DecisionTreeClassifier(max_depth=2, random_state=40)
sklearn provide a way to automatically generate the tree view of the decision tree. The code is as follows.
import matplotlib.pyplot as plt
plt.figure(figsize=(2, 2), dpi=200)
tree.plot_tree(clf, filled=True, impurity=True)
[Text(0.4, 0.8333333333333334, 'X[1] <= 0.8\ngini = 0.667\nsamples = 150\nvalue = [50, 50, 50]'),
Text(0.2, 0.5, 'gini = 0.0\nsamples = 50\nvalue = [50, 0, 0]'),
Text(0.6, 0.5, 'X[1] <= 1.75\ngini = 0.5\nsamples = 100\nvalue = [0, 50, 50]'),
Text(0.4, 0.16666666666666666, 'gini = 0.168\nsamples = 54\nvalue = [0, 49, 5]'),
Text(0.8, 0.16666666666666666, 'gini = 0.043\nsamples = 46\nvalue = [0, 1, 45]')]
Similar to k-NN, we may use sklearn.inspection.DecisionBoundaryDisplay to visualize the decision boundary of this decision tree.

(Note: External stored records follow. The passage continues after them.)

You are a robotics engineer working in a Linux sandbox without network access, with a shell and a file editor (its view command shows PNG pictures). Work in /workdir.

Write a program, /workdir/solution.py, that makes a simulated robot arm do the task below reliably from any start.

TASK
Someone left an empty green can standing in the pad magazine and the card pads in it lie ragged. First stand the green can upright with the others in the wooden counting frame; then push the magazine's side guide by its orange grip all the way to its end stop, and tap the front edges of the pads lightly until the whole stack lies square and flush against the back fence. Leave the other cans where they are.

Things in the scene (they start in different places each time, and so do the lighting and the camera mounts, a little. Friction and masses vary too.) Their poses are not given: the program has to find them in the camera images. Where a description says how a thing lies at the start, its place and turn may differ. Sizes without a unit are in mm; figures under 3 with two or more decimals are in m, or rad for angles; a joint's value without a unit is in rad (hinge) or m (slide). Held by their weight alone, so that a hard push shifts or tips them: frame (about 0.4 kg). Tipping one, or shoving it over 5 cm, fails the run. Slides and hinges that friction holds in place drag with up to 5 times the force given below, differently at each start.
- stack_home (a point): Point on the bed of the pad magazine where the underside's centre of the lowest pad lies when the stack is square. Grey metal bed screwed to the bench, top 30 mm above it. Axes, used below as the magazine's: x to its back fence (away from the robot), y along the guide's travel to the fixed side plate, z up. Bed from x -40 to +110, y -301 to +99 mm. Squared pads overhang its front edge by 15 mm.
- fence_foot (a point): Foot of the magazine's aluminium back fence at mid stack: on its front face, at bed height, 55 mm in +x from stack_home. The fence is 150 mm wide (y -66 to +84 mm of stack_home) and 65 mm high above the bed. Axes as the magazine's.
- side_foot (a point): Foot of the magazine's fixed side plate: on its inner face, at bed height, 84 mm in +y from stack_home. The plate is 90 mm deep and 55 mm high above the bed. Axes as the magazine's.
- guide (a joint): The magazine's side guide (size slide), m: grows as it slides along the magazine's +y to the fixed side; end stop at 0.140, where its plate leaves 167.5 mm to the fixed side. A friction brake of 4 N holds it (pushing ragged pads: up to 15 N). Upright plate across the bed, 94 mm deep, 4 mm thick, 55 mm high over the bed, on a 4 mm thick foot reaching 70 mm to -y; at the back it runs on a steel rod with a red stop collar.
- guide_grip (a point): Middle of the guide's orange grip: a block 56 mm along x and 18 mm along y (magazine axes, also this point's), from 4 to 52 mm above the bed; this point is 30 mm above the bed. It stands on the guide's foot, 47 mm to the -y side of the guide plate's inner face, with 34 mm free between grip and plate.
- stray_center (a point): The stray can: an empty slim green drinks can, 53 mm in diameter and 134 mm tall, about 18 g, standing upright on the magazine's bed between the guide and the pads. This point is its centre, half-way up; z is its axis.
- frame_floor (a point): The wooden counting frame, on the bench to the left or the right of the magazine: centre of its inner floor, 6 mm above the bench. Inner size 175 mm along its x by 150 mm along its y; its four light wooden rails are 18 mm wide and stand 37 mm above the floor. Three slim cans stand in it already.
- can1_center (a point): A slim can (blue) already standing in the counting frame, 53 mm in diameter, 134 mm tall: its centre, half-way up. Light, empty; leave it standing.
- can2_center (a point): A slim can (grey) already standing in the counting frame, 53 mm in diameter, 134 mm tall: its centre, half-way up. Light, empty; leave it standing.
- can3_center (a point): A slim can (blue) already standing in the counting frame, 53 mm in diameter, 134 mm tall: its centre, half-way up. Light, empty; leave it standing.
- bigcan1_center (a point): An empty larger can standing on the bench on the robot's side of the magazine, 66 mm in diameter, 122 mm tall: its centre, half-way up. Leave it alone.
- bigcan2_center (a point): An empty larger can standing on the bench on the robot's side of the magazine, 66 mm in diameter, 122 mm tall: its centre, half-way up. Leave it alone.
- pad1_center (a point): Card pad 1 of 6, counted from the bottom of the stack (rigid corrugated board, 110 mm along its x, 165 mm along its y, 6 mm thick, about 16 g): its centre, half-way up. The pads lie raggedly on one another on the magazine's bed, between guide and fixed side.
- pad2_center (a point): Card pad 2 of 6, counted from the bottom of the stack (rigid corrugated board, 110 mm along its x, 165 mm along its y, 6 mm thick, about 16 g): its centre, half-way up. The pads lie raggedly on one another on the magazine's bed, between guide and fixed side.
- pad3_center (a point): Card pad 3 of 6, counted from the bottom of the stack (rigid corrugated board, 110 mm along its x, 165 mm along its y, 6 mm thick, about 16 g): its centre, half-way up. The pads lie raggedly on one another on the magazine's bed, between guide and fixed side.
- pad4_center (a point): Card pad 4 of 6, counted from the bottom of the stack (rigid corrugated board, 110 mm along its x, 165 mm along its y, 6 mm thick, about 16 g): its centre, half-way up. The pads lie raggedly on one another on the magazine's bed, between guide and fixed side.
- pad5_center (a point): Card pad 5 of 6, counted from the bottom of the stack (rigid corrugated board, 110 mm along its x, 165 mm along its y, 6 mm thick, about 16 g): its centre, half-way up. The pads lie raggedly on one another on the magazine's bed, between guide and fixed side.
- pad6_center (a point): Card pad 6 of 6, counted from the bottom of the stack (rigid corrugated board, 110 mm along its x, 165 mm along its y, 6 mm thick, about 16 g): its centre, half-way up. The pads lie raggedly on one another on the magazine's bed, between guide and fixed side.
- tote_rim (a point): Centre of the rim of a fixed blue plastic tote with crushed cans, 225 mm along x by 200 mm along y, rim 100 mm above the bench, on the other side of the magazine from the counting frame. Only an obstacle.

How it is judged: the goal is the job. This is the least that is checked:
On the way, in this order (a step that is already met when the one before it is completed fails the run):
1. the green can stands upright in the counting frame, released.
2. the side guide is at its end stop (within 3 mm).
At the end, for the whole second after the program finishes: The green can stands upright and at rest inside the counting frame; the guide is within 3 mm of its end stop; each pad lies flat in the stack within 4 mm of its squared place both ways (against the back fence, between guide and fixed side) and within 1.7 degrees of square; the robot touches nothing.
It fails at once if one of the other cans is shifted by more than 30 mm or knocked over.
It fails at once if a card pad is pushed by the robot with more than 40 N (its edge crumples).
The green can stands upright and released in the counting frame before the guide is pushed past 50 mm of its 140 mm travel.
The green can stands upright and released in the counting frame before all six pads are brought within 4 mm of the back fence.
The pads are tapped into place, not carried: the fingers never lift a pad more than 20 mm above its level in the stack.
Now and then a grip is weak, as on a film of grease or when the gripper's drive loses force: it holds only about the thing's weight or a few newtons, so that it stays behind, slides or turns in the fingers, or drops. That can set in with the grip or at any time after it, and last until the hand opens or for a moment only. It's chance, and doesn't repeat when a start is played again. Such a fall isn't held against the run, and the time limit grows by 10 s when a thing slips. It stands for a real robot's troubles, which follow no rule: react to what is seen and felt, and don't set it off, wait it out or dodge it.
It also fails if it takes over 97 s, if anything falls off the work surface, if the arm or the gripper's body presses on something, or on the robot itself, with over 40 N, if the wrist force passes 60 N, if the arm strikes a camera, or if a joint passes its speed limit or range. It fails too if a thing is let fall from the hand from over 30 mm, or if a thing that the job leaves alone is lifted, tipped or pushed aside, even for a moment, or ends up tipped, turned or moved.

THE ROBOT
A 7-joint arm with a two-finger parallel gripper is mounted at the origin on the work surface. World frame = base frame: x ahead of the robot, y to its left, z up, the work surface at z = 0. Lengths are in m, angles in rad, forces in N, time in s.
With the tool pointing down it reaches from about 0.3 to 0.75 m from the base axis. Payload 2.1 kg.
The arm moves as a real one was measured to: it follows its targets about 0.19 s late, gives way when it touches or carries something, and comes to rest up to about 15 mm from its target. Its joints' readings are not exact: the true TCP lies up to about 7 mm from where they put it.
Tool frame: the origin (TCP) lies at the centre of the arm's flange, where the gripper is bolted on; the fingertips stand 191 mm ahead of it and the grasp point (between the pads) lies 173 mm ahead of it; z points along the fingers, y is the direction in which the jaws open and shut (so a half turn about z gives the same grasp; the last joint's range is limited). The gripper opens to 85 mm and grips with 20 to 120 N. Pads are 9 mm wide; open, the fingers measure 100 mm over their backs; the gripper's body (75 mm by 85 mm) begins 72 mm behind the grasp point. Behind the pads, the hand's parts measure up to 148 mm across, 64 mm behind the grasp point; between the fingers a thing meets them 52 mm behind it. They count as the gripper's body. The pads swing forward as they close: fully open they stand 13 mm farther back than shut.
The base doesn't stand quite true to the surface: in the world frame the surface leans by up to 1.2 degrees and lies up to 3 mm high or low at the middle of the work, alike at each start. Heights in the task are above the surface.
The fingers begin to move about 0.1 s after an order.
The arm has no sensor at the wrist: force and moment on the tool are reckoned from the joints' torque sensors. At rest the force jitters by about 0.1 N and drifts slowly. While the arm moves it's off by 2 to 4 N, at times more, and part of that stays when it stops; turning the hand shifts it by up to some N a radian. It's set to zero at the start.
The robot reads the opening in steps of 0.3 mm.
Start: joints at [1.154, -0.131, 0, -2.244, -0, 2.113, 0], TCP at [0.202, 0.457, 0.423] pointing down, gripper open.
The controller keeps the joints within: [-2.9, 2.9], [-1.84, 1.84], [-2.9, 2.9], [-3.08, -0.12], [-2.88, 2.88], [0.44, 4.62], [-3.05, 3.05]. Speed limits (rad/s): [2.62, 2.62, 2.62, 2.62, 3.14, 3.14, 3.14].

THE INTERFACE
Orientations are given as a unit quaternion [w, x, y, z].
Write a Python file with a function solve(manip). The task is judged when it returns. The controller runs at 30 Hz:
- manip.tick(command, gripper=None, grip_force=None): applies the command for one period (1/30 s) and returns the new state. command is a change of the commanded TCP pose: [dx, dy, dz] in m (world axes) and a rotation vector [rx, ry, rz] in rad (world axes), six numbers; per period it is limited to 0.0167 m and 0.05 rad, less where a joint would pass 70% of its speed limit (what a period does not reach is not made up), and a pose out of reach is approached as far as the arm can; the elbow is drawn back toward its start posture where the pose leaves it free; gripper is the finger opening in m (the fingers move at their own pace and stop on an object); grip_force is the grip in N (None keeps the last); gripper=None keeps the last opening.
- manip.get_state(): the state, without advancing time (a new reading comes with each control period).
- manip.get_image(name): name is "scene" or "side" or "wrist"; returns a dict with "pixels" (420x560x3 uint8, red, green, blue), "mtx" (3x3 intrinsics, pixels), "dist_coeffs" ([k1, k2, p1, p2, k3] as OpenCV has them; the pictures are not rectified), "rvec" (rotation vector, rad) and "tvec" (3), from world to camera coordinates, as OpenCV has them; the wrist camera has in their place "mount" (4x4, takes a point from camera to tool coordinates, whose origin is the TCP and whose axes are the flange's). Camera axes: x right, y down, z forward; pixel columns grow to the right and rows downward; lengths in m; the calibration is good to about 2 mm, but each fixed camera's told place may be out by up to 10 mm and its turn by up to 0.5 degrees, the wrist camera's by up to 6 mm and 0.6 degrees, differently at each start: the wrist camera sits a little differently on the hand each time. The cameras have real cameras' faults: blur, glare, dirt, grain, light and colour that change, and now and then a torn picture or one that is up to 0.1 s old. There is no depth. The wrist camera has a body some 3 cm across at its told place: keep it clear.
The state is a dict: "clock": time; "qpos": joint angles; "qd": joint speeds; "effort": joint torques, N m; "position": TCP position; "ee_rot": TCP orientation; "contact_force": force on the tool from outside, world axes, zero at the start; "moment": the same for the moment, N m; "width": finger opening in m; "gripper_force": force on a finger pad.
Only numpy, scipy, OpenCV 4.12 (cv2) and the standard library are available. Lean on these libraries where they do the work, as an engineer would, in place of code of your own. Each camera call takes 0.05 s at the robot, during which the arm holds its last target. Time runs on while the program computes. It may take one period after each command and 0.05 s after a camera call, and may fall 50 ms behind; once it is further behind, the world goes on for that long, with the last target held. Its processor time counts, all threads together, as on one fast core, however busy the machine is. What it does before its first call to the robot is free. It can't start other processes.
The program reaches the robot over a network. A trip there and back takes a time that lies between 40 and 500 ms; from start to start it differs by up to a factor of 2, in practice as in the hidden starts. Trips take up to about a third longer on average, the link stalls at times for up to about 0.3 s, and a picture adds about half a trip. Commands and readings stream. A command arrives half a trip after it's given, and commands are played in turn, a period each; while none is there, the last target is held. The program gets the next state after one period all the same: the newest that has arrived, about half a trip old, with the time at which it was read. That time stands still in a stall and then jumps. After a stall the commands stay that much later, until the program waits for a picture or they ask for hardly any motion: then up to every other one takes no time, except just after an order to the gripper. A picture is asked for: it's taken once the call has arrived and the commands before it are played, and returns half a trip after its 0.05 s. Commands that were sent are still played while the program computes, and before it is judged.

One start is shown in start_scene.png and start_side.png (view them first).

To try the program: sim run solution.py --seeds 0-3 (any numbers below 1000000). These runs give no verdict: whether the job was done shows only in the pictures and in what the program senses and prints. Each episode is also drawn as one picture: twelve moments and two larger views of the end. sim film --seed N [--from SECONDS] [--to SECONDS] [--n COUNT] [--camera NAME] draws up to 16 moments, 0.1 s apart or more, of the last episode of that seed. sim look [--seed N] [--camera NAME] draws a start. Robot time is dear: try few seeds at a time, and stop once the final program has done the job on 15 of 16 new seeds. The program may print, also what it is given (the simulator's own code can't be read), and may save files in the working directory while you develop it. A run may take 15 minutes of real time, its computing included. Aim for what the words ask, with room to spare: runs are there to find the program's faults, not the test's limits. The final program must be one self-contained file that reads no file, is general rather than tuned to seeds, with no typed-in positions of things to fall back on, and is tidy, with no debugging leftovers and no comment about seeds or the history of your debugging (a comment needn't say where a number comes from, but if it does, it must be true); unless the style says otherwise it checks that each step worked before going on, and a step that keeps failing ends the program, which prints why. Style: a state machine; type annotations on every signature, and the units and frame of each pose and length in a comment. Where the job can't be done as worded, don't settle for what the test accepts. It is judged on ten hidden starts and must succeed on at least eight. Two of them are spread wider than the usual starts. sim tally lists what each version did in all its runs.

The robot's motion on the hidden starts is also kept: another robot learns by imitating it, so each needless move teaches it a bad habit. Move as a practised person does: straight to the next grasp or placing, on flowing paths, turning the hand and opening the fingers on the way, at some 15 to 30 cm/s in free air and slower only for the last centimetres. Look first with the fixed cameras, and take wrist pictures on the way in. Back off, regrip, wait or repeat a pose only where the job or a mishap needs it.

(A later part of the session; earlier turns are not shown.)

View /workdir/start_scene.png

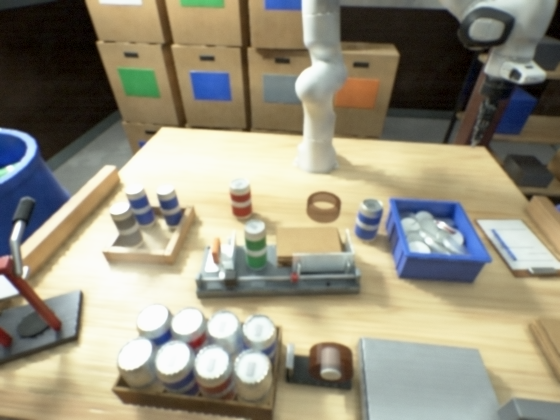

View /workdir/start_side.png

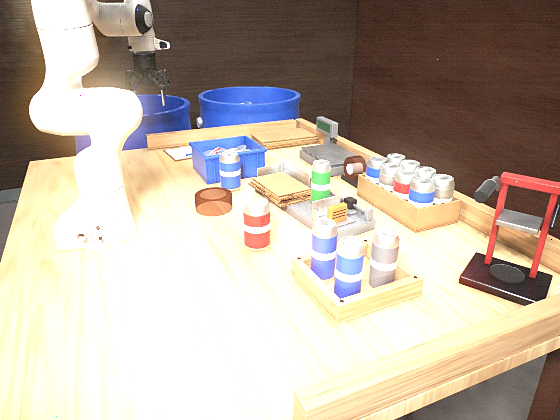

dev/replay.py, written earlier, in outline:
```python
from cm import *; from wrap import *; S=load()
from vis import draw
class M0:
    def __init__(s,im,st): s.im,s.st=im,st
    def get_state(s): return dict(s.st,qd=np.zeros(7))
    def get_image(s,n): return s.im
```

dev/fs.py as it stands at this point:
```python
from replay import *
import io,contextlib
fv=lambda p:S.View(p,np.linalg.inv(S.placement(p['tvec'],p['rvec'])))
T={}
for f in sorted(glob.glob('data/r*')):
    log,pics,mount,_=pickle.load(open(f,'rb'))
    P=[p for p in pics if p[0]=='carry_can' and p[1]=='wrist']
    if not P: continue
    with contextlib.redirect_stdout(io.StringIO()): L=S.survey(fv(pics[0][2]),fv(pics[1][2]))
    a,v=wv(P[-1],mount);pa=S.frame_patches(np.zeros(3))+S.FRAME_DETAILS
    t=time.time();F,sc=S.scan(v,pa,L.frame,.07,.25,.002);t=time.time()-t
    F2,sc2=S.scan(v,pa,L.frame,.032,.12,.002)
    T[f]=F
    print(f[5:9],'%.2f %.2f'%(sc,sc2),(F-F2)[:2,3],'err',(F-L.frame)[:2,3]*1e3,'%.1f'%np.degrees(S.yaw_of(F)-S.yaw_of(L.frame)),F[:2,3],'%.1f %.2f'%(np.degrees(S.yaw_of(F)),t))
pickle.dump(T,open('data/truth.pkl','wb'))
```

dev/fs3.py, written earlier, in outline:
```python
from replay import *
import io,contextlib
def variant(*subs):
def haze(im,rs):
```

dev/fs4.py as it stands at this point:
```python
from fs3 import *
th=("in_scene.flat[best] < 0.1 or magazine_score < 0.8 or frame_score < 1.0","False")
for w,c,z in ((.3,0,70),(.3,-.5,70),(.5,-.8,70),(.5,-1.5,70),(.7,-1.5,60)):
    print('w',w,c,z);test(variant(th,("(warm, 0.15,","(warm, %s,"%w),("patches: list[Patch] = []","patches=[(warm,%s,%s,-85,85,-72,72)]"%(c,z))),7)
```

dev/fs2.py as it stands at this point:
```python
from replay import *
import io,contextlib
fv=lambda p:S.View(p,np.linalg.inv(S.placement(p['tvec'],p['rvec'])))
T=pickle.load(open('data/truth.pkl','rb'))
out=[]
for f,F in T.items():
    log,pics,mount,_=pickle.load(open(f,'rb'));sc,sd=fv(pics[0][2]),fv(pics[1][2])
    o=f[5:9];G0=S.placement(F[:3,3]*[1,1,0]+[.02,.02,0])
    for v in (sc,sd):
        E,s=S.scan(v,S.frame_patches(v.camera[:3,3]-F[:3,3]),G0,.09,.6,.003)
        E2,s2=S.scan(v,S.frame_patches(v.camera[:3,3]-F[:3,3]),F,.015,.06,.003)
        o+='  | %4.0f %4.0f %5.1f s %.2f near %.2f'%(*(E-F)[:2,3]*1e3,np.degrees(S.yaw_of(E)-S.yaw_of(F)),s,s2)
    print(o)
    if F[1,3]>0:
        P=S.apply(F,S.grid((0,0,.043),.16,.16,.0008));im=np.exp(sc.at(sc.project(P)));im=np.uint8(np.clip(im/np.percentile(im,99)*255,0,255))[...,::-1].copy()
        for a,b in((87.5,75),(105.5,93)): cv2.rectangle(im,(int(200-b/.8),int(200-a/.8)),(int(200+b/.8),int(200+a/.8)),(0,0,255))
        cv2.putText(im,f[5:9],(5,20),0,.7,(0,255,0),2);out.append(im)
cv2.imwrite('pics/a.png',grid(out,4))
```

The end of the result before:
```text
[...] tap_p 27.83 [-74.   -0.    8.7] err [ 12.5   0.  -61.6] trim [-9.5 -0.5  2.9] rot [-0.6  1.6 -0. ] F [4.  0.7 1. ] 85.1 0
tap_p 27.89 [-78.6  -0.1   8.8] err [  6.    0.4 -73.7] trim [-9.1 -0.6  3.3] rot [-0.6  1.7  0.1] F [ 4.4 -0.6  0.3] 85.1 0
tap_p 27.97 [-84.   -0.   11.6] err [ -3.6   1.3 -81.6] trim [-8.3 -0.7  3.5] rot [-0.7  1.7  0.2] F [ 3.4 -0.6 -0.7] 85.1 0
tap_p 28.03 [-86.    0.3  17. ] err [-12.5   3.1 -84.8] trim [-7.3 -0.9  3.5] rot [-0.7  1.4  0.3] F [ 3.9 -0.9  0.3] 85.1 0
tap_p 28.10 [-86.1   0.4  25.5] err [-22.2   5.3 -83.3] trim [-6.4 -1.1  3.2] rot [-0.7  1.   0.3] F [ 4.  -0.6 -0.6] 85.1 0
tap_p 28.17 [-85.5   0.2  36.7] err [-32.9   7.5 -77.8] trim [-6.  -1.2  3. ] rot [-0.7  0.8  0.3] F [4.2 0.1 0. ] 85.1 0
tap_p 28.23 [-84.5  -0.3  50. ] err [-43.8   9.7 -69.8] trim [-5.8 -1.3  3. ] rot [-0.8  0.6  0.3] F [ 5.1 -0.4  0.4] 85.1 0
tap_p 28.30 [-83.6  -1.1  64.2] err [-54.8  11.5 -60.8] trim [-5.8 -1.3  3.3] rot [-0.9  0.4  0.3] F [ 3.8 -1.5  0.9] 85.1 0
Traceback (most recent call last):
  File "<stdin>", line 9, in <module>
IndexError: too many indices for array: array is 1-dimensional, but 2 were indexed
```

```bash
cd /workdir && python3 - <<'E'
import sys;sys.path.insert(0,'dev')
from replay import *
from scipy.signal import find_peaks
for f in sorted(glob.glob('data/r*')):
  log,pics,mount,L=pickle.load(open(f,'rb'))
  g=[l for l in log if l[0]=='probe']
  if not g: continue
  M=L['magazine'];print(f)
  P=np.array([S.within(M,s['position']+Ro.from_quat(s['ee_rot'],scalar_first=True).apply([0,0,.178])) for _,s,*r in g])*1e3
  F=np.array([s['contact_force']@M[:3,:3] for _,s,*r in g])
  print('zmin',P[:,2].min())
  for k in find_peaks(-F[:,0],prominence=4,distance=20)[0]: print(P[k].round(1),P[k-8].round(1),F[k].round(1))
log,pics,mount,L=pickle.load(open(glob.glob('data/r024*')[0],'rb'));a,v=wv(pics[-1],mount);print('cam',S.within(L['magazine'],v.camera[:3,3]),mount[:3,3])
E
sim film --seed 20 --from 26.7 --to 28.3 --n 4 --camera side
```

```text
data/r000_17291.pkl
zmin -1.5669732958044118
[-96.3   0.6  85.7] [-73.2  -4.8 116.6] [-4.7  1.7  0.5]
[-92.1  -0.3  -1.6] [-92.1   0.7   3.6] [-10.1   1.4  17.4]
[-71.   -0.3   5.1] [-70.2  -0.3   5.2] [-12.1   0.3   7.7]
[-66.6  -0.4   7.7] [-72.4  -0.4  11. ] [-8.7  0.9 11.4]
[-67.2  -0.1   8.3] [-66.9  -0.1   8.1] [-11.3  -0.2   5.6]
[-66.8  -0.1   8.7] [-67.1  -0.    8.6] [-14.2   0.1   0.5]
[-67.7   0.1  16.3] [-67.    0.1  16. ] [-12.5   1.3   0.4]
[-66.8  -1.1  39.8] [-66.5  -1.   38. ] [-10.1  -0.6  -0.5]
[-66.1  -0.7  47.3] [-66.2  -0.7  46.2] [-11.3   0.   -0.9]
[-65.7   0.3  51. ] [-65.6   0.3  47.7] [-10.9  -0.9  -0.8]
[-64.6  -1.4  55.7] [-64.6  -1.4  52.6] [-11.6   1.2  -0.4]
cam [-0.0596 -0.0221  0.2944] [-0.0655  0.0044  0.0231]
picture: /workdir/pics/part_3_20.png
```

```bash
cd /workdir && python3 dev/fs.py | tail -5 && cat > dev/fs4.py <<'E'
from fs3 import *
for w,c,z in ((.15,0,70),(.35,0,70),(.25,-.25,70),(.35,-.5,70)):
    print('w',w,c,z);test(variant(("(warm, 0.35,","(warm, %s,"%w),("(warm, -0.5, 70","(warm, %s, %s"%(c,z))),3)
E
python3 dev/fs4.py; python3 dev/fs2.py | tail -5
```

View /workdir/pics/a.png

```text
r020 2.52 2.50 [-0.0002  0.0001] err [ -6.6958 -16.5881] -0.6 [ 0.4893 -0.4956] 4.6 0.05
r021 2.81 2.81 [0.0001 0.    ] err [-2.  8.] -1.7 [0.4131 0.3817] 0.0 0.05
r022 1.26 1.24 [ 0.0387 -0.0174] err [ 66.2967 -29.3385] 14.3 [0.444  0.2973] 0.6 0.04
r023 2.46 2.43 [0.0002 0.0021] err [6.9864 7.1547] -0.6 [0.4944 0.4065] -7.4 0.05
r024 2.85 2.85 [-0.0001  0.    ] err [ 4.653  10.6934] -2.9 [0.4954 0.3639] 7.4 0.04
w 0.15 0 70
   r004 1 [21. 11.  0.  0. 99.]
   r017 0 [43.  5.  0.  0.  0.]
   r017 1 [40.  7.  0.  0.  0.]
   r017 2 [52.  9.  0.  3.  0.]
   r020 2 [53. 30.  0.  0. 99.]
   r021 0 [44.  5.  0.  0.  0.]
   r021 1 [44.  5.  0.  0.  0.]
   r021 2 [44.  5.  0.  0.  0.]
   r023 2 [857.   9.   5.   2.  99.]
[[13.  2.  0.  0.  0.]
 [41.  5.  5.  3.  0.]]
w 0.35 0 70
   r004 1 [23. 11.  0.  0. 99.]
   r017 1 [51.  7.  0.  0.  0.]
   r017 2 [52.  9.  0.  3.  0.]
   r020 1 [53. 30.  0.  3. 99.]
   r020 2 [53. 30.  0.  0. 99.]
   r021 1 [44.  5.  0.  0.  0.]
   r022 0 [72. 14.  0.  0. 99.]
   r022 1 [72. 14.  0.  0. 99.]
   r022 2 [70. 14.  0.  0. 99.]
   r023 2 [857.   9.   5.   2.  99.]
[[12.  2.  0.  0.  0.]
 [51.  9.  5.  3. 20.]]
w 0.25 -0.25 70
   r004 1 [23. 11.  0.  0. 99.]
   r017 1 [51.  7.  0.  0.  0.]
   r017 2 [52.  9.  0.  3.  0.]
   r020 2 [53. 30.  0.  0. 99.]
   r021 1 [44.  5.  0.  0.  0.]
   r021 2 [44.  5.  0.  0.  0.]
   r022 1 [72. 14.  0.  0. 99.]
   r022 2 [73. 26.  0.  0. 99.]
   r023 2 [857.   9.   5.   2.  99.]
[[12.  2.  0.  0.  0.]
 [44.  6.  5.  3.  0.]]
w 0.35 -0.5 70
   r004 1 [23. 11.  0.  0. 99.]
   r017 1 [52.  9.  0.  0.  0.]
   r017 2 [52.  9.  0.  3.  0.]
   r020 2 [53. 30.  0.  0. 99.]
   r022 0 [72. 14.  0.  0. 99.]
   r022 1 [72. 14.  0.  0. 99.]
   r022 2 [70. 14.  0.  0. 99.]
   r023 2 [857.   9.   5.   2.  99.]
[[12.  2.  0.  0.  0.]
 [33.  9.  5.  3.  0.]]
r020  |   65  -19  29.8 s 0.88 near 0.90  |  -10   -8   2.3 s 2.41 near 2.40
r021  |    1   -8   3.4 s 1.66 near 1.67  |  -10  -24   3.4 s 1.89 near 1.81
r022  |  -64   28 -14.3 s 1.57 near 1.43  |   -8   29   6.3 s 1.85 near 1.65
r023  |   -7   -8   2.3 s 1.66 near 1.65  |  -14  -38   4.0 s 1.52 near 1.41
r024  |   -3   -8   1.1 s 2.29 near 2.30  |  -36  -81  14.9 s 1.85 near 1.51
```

from sklearn.inspection import DecisionBoundaryDisplay
DecisionBoundaryDisplay.from_estimator(
clf,
X,
cmap='coolwarm',
response_method="predict",
xlabel=iris.feature_names[0],
ylabel=iris.feature_names[1],
)
# Plot the training points
plt.scatter(X[:, 0], X[:, 1], c=y, s=15)
<matplotlib.collections.PathCollection at 0x2add1cabc40>
3.3.4. Analyze the differences between the two methods#
The tree generated by sklearn and the tree we got manually is a little bit different. Let us explore the differences here.
To make it easier to split the set, we could convert the numpy.ndarray to pandas.DataFrame.
import pandas as pd
df = pd.DataFrame(X)
df.head()
| 0 | 1 | |
|---|---|---|
| 0 | 1.4 | 0.2 |
| 1 | 1.4 | 0.2 |
| 2 | 1.3 | 0.2 |
| 3 | 1.5 | 0.2 |
| 4 | 1.4 | 0.2 |
Now based on our tree, we would like to get all data points that the first feature (which is marked as 0) is smaller or equal to 1.9. We save it as df1. Similarly based on the tree gotten from sklearn, we would like to get all data points taht the second feature (which is marked as 1) is smaller or equal to 0.8 and save it to df2.
df1 = df[df[0]<=1.9]
df2 = df[df[1]<=0.8]
Then we would like to compare these two dataframes. What we want is to see whether they are the same regardless the order. One way to do this is to sort the two dataframes and then compare them directly.
To sort the dataframe we use the method DataFrame.sort_values. The details can be found here. Note that after sort_values we apply reset_index to reset the index just in case the index is massed by the sort operation.
Then we use DataFrame.equals to check whether they are the same.
df1sorted = df1.sort_values(by=df1.columns.tolist()).reset_index(drop=True)
df2sorted = df2.sort_values(by=df2.columns.tolist()).reset_index(drop=True)
print(df1sorted.equals(df2sorted))
True
So these two sets are really the same. The reason this happens can be seen from the following two graphs.
So you can see that either way can give us the same classification. This means that given one dataset the construction of the decision tree might be random at some points.
Note
Since the split is random, when using sklearn.DecisionTreeClassifier to construct decision trees, sometimes we might get the same tree as what we get from our naive codes.
To illustrate this phenomenaon I need to set the random state in case it will generate the same tree as ours when I need it to generate a different tree. The parameter random_state=40 mentioned before is for this purpose.
Another difference is the split value of the second branch. In our case it is 1.7 and in sklearn case it is 1.75. So after we get the right subset from the first split (which is called dfr), we would split it into two sets based on whether the second feature is above or below 1.7.
dfr = df[df[0]>1.9]
df2a = dfr[dfr[1]>1.7]
df2b = dfr[dfr[1]<=1.7]
print(df2b[1].max())
print(df2a[1].min())
1.7
1.8
Now you can see where the split number comes from. In our code, when we found a split, we will directly use that number as the cut. In this case it is 1.7.
In sklearn, when it finds a split, the algorithm will go for the middle of the gap as the cut. In this case it is (1.7+1.8)/2=1.75.